In a second embodiment of the present invention, the apparatus includes second channel means, and is one in which the sensor is a distributed temperature sensor, which is able to measure temperature at many points along the first channel means. The apparatus may include valve means, and may be one in which signal means provides a control signal to open the valve means which allows material, such as oil or gas having a different temperature, to flow up the second channel means. The apparatus may include one or more thermal path means between the second channel means and the first channel means in order to communicate the temperature to the first channel means. In the second embodiment of the invention, the first channel means may be hydraulic tubing which is thermally lagged between the discrete thermal path means in order to provide a signature in the measured response from the distributed temperature sensor corresponding to the locations of the thermal path means. The second channel means may be production tubing in an oil or gas reservoir.
The thermal path means may be straps used to strap the second channel means to the first channel means.
The location of the distributed temperature sensor with respect to the second channel means may be determined by inspecting the measured temperature profile where the locations of the thermal strap means will be clearly visible.
In a third embodiment of the present invention the apparatus includes reflection means, for example positioned at the end of the channel means. The signal applied by the signal means to the channel means can be measured by the signal detection means and then measured again after reflection. The processing means can thus reference the location of the sensor by centering the signal
received from the sensor within the window of the first and second signals received from the signal detection means.
In the third embodiment of the invention, the channel means may be hydraulic conduit filled with hydraulic oil and attached, for example strapped, to the outside of production tubing in an oil well.
The reflection means may be a termination at the end of the channel means, or may be the transition between two sections of tubing having different diameters.
The signal means may be a pump which is able to provide a step input of pressure to the channel means.
The signal detection means may be a pressure sensor which measures the pressure within the channel means.
The sensor may be an optical fibre pressure sensor which has been pumped down the hydraulic conduit. It will be appreciated that this technique can be used to determine the position of such a pressure sensor as it is pumped along a hydraulic conduit. Such an application could be improved by the provision of a number of partial reflection means at intervals along the hydraulic conduit. It will also be appreciated that a sensor having an acoustic response would detect any noise reflected by the partial reflection means as the sensor passes along the channel. This noise may be enhanced deliberately by devices fixed to the channel which strike the side of the channel, or interrupt the fluid flow, thereby making a distinctive noise.
It will also be appreciated that reflection means may also be added to second channel means, to which the first channel means may be attached. Signals transmitted down the second channel means and reflected from the reflection means would be detected in the channel means. The second channel means may be production tubing in an oil or gas well.
In a fourth embodiment of the present invention, the apparatus includes first signal detection means which is located at one end of the channel means, and second signal detection means which is located at the other end of the channel means.
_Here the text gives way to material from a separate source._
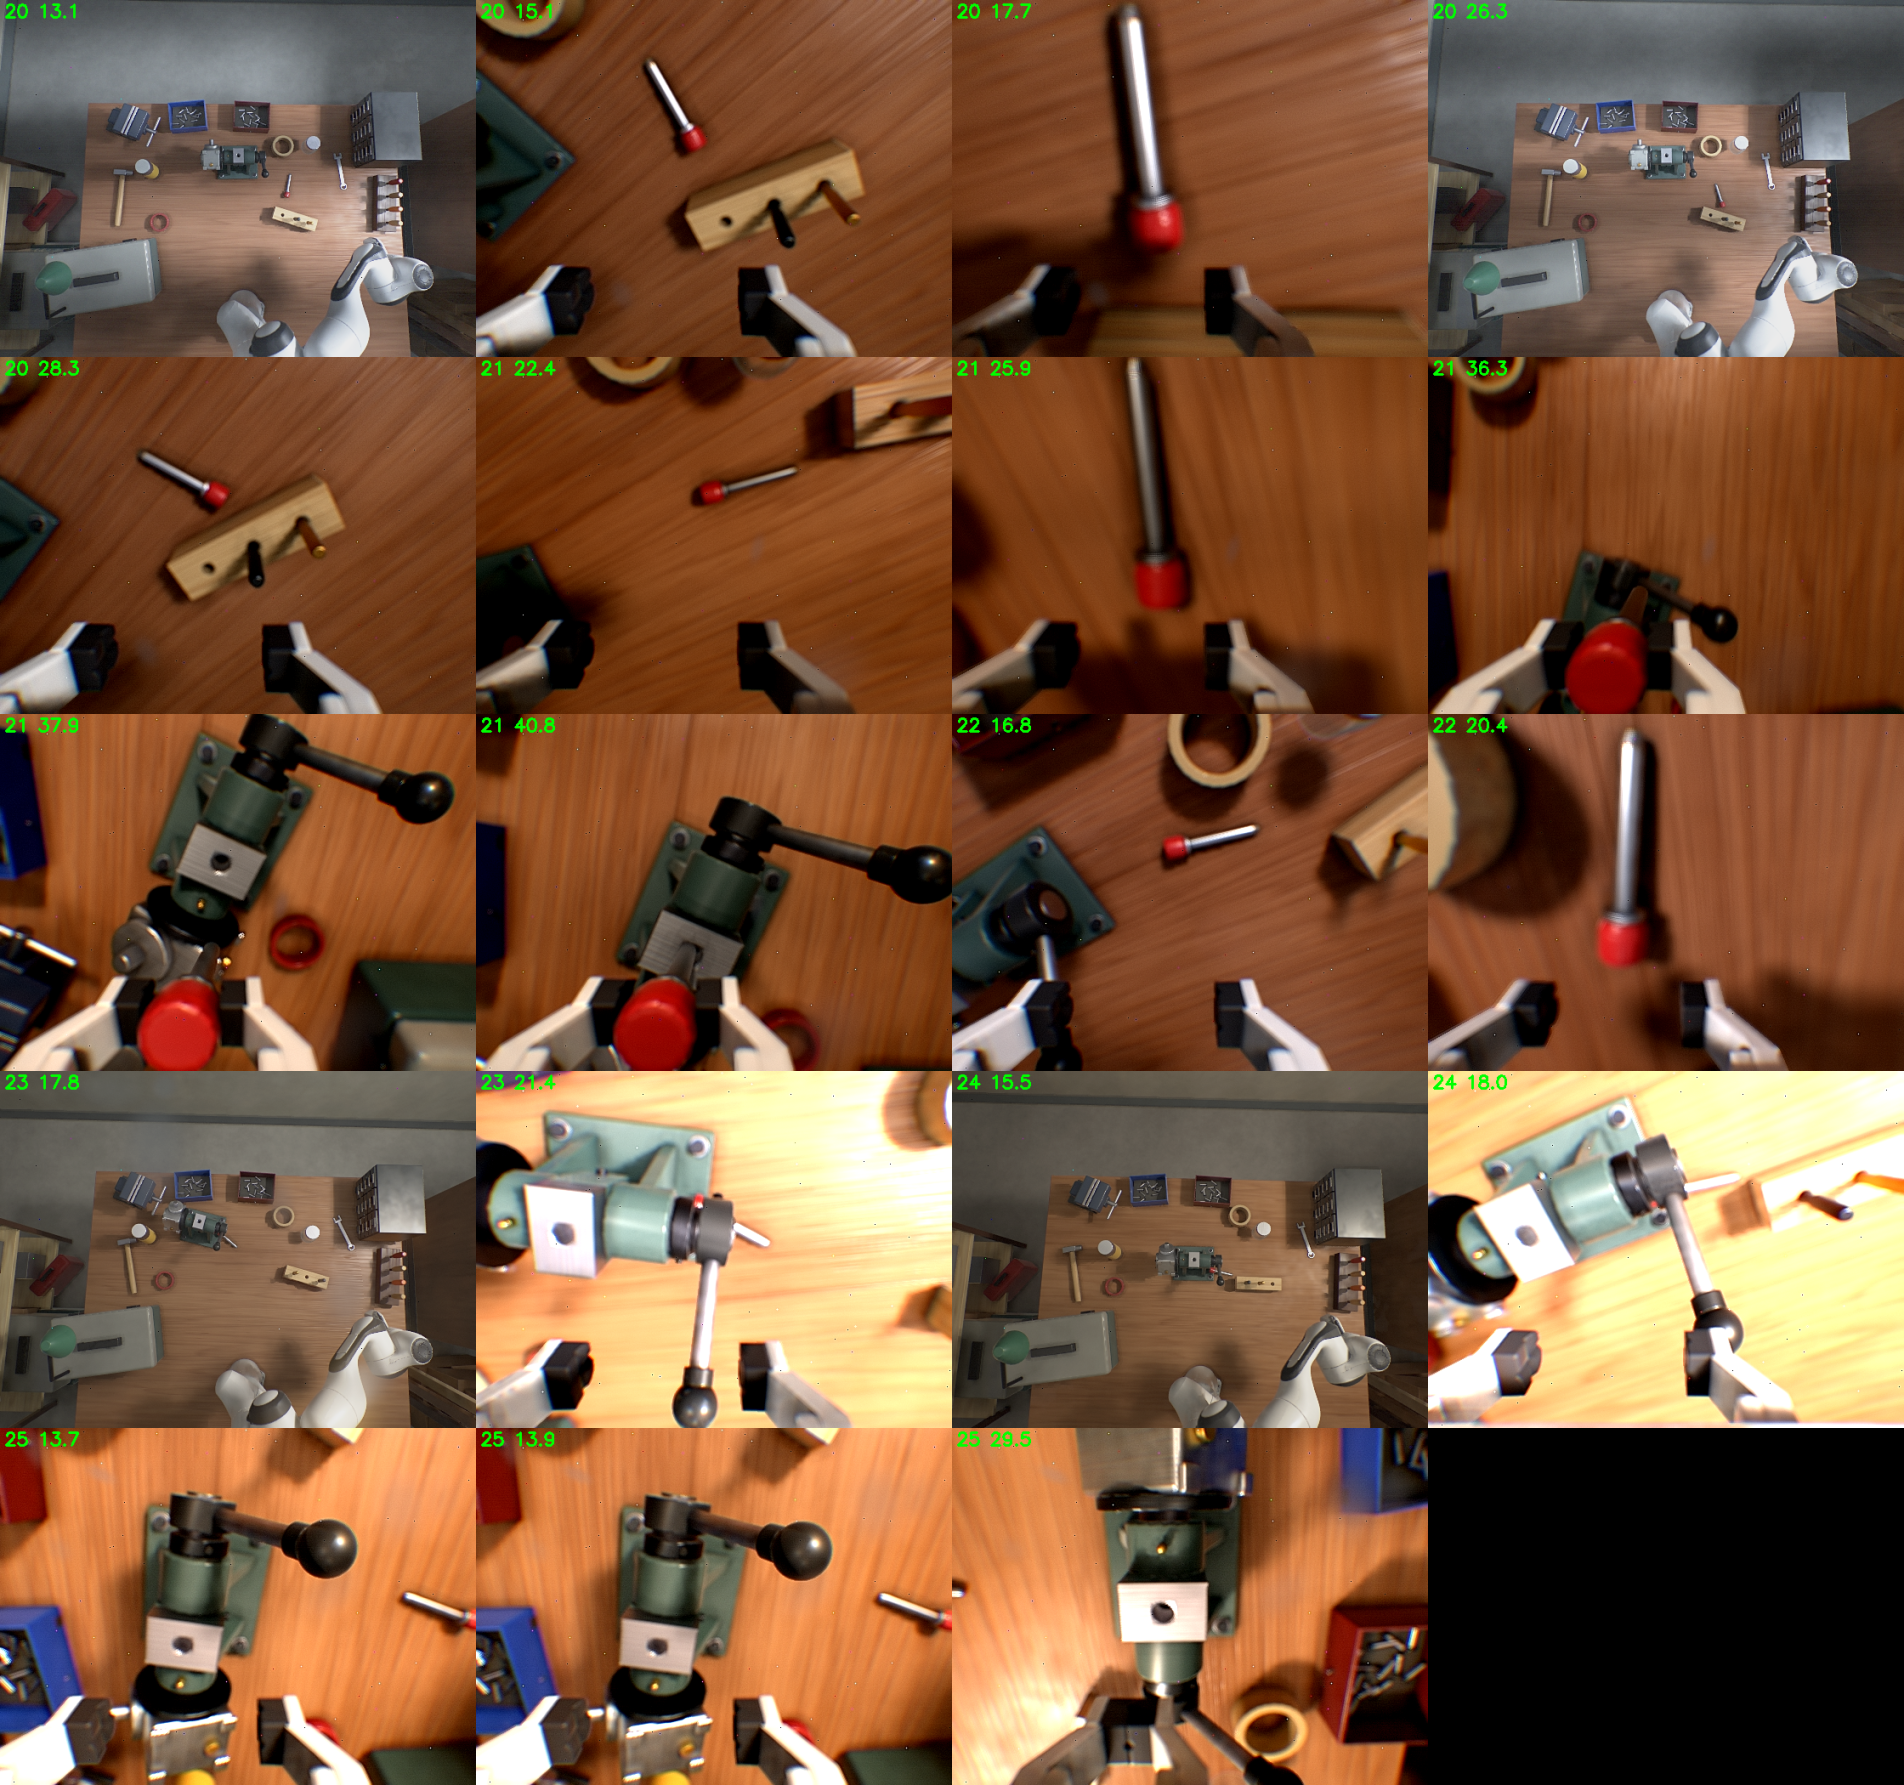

The signal means applies a time-varying signal to the channel means, and the location of the sensor is determined in the processing means by measuring the phase shift between signals measured by the first and second signal detection means and the sensor.
In the fourth embodiment of the invention, the signal means may be a pump applying pressure which varies sinusoidally to the channel means, The first and second signal detection means may be pressure gauges.
The sensor may be a pressure sensor.
The signal processing means may be a vector voltmeter.
It will be appreciated that ambiguities in sensor location may be resolved by applying different frequencies measuring the phase shift between the sensor and the first and second signal detection means at different signal frequencies.
Embodiments of the invention will now be described solely by way of example and with reference to the accompanying drawings in which:
Figure 1 is a diagram of an embodiment of the present invention in which a signal is applied to channel means; Figure 2 is a diagram of an embodiment of the present invention where the signal is applied to second channel means in an oil well;
Figure 3 is a diagram of an embodiment of the present invention allowing the location of a distributed temperature sensor;
Figure 4 is a diagram of an embodiment of the present invention in which a signal is reflected back towards signal means from reflection means at the end of channel means; and
Figure 5 is a diagram of an embodiment of the present invention where a signal detection means is placed at both ends of the channel means.
With reference to Figure 1 , signal means 1 is employed to propagate an appropriate signal along channel means 2, the signal also being an output to processing means 3. A sensor 4 is situated within the channel means 2 and the detected signal from the sensor 4 is communicated back to the processing means 3 by means of an appropriate sensor communication means 5.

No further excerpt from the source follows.